Why the World Needs Zombies
Everyone needs a zombie. That flesh-eating individual, trying to get by in a pre-apocalyptic world, will mindlessly perform ordered tasks, take out your garbage, clean your garage, or gladly eat your noisy neighbor.
A zombie will never do more than he is told. There is no need to worry that he will outshine you at work. He is too slow moving and cumbersome to be a high achiever. Zombies don’t need to eat, drink, sleep, or concern themselves with hygiene. They may have an offending smell that lingers long after they’re gone. They may nibble on an unattended limb while you are bent over, fishing for something to eat in the employee fridge. It’s not their fault they have sophisticated tastes with a preference for human flesh. Zombies are helplessly drawn to our overly perfumed skin, our flamboyant hairdos and flashy attire. We are walking invitations for the undead to make a meal of our thunder thighs, healthy backsides, and low-hanging underarm fat.

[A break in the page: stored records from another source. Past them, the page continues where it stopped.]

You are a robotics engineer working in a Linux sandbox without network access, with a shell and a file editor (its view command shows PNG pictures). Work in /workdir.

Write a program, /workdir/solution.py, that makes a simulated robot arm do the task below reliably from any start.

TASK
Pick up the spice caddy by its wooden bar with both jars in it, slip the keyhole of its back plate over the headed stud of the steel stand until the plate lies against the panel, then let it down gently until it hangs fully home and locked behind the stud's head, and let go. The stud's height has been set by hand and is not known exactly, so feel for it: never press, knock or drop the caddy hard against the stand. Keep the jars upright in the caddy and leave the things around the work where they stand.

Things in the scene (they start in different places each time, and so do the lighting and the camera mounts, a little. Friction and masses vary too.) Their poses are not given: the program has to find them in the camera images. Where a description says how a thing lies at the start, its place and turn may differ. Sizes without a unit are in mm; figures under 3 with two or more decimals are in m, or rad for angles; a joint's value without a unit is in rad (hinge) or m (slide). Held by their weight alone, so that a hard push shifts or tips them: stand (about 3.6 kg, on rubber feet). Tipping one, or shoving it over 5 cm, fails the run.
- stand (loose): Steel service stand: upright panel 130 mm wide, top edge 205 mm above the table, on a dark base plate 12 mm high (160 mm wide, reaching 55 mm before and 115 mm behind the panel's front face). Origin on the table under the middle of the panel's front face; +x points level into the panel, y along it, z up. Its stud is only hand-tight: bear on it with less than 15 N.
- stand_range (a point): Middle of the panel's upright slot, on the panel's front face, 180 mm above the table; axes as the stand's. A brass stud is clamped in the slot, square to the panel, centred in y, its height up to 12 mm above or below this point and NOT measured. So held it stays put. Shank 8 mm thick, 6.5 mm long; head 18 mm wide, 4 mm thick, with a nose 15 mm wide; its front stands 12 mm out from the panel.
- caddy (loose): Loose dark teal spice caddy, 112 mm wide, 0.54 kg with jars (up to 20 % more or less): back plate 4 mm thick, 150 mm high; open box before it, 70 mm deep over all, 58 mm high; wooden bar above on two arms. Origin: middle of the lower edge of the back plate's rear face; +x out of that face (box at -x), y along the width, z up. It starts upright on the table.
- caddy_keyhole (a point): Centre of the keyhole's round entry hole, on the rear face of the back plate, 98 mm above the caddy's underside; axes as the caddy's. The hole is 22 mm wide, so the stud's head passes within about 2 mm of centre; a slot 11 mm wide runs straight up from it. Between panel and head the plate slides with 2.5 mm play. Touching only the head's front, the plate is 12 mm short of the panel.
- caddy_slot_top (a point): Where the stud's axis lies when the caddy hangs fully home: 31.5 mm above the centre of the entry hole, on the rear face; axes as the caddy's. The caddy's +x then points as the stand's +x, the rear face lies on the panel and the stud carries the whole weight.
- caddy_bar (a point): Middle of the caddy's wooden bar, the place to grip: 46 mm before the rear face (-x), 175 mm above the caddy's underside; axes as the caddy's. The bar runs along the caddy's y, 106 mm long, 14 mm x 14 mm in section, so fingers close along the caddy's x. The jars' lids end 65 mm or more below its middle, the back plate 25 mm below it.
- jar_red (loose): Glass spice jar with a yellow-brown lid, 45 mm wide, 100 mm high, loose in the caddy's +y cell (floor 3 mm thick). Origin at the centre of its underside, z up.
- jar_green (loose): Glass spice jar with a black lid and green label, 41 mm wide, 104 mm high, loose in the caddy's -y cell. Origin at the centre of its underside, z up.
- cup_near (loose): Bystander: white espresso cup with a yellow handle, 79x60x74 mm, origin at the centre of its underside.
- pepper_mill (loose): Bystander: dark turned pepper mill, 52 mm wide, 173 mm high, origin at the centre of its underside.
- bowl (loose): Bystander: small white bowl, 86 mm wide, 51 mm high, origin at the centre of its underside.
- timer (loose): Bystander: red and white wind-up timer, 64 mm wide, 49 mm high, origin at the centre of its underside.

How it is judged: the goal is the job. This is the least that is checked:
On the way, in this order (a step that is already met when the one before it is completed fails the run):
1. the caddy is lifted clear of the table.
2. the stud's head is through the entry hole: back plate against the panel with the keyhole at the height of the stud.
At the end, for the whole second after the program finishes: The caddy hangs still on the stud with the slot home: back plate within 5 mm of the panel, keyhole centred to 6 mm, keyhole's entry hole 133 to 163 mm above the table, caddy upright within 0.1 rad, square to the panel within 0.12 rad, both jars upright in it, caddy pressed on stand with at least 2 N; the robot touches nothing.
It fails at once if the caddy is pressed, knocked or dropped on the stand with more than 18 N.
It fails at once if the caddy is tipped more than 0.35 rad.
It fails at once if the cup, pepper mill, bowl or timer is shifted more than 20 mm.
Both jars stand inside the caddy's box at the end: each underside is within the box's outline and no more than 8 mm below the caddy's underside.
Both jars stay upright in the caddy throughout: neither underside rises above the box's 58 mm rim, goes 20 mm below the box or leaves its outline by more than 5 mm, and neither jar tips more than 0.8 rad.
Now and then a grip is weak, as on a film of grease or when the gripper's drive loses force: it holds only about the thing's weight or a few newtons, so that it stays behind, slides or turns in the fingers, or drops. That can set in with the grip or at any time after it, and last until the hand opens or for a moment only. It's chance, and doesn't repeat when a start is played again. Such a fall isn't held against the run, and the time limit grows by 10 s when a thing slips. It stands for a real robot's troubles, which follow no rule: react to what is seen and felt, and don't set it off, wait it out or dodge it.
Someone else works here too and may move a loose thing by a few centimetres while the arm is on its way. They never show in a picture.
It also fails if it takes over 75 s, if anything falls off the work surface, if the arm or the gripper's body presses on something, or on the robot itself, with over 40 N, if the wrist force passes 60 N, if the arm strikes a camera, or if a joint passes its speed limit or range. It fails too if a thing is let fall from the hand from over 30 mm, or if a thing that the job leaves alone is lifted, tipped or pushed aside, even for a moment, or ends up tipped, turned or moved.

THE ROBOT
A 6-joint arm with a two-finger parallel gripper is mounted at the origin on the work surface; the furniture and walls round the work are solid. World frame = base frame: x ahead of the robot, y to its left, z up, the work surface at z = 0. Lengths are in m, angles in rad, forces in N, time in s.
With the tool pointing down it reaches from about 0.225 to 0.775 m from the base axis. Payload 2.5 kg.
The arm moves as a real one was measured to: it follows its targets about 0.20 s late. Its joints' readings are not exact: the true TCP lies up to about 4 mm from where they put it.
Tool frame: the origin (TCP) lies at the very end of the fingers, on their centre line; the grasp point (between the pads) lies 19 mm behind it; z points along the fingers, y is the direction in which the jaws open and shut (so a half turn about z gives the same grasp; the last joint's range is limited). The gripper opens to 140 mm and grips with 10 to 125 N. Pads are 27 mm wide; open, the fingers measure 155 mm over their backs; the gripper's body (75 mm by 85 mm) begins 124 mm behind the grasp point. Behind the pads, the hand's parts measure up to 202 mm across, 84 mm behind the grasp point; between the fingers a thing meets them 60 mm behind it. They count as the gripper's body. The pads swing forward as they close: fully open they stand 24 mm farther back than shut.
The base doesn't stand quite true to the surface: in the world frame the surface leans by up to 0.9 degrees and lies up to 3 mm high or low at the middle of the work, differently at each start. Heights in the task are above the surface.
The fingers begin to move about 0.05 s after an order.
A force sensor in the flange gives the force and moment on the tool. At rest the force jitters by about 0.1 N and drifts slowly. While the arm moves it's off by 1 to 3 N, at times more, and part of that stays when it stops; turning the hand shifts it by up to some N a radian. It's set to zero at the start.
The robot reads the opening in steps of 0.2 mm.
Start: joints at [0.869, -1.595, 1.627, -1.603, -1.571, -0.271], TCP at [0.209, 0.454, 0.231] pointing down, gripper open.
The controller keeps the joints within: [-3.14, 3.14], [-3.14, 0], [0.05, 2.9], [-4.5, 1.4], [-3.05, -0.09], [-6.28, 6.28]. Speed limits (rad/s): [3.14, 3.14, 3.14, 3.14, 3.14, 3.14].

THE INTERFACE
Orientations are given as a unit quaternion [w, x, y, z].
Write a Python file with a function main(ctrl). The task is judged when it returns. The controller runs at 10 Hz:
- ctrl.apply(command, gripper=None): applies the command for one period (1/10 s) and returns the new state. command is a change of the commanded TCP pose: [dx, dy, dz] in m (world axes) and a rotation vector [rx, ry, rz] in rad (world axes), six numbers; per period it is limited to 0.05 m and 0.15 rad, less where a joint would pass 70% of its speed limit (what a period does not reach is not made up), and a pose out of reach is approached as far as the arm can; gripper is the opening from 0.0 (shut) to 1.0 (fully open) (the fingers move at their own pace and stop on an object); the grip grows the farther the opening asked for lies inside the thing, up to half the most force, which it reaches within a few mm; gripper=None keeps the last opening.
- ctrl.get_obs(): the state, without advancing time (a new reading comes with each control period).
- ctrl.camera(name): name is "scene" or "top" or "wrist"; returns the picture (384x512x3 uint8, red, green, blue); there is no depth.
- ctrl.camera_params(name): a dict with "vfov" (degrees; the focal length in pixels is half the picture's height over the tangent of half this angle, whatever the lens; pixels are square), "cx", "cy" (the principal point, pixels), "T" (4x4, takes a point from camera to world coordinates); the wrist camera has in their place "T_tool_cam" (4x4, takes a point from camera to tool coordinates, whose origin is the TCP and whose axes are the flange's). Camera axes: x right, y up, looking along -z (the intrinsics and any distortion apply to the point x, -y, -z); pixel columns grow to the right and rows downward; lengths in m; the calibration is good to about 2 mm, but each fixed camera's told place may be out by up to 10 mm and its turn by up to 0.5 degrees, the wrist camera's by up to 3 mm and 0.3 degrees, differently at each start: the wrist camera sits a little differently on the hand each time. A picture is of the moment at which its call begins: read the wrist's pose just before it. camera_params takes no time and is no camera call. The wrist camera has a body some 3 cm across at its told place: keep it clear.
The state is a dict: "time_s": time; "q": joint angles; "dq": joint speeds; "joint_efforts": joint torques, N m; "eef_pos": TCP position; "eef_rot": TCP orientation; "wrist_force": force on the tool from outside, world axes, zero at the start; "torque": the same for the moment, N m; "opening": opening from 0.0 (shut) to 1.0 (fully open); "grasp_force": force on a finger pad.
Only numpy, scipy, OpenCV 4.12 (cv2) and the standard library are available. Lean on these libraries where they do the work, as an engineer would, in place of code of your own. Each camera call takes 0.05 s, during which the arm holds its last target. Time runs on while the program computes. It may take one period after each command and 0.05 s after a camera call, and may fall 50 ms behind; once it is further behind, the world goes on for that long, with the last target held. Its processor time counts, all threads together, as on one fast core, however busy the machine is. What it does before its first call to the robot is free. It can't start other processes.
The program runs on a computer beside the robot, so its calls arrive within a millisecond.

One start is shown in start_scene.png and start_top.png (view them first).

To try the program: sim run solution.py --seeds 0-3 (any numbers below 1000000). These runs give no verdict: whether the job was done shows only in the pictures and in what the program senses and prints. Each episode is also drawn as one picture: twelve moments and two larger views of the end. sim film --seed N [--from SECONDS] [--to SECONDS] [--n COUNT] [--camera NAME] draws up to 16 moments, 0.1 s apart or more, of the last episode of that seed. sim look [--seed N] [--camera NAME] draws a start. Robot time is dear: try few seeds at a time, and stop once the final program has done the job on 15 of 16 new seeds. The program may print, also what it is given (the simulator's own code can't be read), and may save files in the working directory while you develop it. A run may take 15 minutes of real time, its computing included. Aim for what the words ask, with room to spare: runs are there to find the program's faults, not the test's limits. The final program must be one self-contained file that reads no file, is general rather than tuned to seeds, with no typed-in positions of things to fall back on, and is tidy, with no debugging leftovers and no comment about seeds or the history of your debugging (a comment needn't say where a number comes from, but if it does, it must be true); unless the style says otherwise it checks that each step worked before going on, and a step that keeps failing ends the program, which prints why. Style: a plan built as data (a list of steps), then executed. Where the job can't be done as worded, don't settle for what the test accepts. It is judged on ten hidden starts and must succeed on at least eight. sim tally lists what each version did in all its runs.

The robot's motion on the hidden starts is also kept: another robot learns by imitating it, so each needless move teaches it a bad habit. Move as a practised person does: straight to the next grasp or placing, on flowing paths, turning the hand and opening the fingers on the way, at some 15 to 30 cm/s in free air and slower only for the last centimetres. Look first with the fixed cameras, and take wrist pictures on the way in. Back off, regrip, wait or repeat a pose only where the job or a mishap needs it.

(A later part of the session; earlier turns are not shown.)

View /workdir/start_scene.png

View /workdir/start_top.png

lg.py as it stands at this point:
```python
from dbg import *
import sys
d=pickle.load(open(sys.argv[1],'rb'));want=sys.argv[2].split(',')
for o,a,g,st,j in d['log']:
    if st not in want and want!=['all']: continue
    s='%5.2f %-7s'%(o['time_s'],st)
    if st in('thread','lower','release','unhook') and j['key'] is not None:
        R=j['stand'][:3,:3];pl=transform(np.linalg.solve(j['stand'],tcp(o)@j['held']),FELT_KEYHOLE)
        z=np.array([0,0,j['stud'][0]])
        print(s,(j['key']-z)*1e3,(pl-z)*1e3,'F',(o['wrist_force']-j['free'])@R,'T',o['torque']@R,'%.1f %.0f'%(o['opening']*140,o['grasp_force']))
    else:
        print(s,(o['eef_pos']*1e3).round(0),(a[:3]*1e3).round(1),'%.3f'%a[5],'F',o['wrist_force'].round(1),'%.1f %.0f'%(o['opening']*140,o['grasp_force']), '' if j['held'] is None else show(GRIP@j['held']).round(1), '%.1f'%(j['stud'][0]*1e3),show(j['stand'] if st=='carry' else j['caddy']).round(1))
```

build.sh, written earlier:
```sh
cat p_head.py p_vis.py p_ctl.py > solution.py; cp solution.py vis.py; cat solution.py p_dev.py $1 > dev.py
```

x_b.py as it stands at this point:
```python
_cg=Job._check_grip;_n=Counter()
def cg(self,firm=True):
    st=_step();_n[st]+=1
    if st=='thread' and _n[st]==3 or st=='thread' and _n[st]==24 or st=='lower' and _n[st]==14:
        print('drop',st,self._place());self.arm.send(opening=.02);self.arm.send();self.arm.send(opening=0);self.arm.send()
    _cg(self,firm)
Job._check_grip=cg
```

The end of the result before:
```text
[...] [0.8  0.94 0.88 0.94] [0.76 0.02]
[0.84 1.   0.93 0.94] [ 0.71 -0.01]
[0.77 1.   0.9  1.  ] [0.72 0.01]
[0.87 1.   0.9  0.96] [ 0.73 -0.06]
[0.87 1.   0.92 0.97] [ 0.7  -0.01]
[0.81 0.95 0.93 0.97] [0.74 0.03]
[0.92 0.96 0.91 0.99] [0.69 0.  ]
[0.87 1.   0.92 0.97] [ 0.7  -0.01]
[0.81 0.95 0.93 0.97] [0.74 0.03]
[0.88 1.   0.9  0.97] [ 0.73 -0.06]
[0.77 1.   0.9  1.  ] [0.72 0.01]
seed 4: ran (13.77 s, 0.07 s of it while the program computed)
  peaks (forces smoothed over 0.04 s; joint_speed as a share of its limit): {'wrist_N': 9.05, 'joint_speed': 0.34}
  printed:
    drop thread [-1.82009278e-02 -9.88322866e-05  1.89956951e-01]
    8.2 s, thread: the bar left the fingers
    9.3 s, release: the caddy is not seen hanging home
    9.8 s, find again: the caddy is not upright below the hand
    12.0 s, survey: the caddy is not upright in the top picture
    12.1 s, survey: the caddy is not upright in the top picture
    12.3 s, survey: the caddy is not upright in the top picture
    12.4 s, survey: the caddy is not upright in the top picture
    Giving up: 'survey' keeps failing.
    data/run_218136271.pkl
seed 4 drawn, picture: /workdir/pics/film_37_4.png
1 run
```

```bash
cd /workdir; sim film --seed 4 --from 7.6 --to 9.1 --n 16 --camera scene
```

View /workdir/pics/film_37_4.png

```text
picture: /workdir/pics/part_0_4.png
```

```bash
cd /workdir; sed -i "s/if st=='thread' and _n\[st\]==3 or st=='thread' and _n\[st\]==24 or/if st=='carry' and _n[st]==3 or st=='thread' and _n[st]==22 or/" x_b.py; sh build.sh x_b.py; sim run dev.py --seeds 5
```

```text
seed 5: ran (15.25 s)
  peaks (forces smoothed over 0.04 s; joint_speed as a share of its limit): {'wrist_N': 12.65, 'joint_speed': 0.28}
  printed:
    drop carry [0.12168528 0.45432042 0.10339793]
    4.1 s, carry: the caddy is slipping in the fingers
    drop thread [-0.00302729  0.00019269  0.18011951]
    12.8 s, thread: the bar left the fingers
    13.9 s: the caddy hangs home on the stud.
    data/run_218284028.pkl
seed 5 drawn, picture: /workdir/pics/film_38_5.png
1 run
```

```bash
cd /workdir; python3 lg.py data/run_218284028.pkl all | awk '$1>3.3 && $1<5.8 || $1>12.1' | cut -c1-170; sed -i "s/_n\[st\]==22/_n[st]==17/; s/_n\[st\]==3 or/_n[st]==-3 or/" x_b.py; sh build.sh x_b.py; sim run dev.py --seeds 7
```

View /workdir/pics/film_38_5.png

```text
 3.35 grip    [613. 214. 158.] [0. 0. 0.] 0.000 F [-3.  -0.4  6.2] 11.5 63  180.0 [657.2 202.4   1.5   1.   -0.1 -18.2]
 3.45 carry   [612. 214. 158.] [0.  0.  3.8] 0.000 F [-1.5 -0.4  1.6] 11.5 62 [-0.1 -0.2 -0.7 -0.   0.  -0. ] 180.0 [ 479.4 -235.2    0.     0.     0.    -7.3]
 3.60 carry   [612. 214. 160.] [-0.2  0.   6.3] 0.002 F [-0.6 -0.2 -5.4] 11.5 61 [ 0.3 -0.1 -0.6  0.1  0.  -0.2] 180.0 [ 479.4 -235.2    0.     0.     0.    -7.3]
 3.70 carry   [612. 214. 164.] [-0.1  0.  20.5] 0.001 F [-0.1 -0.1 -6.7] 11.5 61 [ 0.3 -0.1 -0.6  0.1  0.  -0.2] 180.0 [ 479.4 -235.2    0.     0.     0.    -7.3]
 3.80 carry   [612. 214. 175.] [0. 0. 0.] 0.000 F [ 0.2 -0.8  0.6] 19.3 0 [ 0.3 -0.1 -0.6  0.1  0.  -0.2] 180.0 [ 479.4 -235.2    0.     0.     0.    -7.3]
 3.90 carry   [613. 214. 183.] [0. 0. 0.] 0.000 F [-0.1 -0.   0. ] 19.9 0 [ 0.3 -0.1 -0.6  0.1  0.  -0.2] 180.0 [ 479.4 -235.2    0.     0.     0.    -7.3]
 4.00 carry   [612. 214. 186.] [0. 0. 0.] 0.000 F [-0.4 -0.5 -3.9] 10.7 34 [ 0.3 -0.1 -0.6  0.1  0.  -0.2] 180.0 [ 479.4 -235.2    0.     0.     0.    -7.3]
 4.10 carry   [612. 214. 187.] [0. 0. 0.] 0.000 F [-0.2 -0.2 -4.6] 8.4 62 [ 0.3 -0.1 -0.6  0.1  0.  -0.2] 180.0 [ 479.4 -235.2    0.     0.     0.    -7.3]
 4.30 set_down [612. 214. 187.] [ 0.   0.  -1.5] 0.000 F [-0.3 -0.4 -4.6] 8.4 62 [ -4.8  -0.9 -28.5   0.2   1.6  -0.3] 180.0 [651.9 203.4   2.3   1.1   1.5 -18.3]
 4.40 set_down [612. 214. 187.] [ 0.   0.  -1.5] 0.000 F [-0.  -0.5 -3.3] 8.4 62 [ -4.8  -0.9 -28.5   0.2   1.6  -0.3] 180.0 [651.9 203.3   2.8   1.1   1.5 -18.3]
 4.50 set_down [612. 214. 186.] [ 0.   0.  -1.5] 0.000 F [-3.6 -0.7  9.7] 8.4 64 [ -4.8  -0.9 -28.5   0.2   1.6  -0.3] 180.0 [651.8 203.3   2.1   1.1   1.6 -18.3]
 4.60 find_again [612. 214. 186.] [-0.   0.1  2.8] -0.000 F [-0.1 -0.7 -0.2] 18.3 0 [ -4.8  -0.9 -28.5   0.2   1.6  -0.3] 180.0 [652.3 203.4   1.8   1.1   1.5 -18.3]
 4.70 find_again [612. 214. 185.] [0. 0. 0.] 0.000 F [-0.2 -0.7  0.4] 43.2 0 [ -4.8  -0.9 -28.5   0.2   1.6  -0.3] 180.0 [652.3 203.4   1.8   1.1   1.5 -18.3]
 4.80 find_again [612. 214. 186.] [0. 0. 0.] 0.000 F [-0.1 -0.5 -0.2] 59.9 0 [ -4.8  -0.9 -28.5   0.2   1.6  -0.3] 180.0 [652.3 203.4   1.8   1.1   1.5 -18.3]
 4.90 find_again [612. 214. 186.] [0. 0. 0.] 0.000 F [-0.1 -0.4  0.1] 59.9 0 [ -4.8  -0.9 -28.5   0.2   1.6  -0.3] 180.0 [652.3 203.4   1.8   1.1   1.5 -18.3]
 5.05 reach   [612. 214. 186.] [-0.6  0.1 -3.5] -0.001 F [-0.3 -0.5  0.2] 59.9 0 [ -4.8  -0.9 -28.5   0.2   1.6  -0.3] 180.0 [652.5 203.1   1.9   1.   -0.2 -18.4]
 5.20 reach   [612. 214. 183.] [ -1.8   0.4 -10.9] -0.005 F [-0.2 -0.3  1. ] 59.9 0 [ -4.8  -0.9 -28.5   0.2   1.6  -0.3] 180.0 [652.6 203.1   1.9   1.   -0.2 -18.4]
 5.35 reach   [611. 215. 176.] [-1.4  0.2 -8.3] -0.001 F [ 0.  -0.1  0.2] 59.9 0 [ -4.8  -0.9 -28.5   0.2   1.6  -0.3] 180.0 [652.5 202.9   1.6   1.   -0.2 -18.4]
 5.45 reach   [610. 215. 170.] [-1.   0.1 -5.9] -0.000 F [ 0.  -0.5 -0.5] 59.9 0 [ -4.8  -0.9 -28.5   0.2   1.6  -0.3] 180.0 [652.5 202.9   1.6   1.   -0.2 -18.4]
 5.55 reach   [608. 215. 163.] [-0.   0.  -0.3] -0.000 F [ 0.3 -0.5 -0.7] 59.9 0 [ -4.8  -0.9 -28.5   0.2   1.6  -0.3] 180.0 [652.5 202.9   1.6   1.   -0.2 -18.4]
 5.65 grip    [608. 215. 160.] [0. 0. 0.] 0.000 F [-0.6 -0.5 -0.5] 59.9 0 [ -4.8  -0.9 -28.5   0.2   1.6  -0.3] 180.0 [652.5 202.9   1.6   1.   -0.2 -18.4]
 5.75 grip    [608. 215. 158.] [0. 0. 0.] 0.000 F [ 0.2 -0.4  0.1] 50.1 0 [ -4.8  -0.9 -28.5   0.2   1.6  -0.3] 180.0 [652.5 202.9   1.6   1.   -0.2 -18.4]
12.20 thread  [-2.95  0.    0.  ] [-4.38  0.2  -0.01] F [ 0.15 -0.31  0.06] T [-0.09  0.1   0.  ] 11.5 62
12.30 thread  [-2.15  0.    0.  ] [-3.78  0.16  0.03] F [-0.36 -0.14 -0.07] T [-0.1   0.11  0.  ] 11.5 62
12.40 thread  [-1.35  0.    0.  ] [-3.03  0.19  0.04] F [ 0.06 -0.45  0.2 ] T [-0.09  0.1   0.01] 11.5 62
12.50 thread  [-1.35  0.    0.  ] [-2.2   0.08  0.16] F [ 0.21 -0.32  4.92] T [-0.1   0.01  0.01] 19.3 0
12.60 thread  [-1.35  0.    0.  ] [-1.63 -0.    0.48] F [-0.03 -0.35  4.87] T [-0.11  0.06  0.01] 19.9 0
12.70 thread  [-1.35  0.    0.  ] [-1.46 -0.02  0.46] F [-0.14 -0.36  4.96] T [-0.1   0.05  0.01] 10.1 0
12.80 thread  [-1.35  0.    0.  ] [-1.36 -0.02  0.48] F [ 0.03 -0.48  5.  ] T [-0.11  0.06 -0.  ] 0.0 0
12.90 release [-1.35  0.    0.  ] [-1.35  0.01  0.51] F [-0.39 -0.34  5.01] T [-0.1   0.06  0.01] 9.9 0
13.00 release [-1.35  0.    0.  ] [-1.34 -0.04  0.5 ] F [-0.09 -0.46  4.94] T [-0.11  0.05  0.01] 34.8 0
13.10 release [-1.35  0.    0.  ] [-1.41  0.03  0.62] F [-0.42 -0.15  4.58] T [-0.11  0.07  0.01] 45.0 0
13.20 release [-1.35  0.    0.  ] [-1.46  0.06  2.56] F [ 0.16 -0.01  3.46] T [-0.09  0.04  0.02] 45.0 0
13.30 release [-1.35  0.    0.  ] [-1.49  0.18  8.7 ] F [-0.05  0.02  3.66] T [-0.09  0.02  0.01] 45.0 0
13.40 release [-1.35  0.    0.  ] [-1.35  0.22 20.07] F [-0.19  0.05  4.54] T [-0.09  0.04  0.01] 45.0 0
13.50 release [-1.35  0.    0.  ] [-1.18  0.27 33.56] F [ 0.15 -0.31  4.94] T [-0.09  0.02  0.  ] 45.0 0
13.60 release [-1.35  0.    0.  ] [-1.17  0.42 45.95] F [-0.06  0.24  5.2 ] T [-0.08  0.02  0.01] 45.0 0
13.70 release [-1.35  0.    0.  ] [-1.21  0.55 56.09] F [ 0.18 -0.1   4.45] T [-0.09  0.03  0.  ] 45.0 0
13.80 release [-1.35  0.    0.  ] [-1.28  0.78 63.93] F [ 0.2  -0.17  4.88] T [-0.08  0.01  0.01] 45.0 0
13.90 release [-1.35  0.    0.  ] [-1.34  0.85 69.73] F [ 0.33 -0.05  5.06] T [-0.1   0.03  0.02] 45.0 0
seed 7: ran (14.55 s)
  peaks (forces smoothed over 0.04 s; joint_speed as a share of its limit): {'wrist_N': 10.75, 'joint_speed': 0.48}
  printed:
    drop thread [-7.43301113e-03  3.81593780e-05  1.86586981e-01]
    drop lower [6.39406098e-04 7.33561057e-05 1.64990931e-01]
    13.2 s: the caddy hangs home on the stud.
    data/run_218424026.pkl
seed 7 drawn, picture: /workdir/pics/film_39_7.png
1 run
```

Sure, a zombie can’t solve world hunger or stop that typhoon from coming, but he can wash your car, squeeze your pet’s pesky anal gland, and retrieve your dry cleaning. Next time you meet a zombie, say thank you. Help him to your table. Offer him a fat roll or two. Befriend him. Give him something to do. He’ll make you thin, more successful at work, and increase your odds of attracting the opposite sex, because you look good standing next to a zombie. Take that, Michael Rosenblum. The world needs zombies.